Jane Gonzalez, co-founder and CEO of MEDwheels, was honored by friends and family members on March 21, a week before her death at age 66.
Luis Vasquez
Jane Gonzalez, shown in a 2020 file photo, was co-founder and CEO of MEDwheels, a San Antonio supplier of medical equipment. She was also an advocate for small and minority-owned businesses. She died March 28 at age 66.
Billy Calzada
Jane Gonzales, co-founder and CEO of MEDwheels, loads boxes of face masks, disinfectant and other supplies into a van on Nov. 12, 2020, for the Neighborhoods First Alliance in San Antonio. During the pandemic, her company donated protective equipment across the city.
Billy Calzada
Jane Gonzalez, co-founder and CEO of MEDwheels, stands in her company’s warehouse in a 2010 file photo.
EDWARD A. ORNELAS/SAN ANTONIO EXPRESS-NEWS
San Juanita S. “Jane” Gonzalez, a San Antonio entrepreneur who made a career of providing life-saving medical equipment, sometimes for free, and who spent decades advocating for small and minority-owned businesses, has died after a battle with cancer. She was 66.

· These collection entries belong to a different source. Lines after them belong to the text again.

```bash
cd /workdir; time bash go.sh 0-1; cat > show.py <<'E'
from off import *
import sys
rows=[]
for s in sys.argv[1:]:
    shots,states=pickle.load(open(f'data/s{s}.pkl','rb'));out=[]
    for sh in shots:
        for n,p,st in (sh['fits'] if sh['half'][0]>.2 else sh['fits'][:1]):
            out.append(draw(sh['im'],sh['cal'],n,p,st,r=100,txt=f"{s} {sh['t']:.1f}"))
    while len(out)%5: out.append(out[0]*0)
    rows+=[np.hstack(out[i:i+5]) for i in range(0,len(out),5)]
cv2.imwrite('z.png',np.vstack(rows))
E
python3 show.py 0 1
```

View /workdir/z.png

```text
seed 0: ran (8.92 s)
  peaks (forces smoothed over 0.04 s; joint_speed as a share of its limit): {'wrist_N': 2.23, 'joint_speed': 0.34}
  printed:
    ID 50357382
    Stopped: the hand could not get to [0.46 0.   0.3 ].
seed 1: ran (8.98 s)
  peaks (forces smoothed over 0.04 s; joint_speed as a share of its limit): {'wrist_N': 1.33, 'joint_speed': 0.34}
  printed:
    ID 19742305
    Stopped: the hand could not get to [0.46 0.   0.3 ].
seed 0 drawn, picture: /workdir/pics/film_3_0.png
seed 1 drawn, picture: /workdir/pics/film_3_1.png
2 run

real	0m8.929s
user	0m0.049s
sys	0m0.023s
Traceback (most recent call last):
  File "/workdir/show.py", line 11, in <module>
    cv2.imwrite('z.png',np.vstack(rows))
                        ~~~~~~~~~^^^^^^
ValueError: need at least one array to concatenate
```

MEDwheels, a company she co-founded and ran, supplies wheelchairs, walkers and other equipment to hospitals, schools and public agencies. She was also a force in the city’s business and civic circles, pushing to expand opportunities for smaller firms. Many who knew her described her as strong and fearless — a “chingona,” or champion.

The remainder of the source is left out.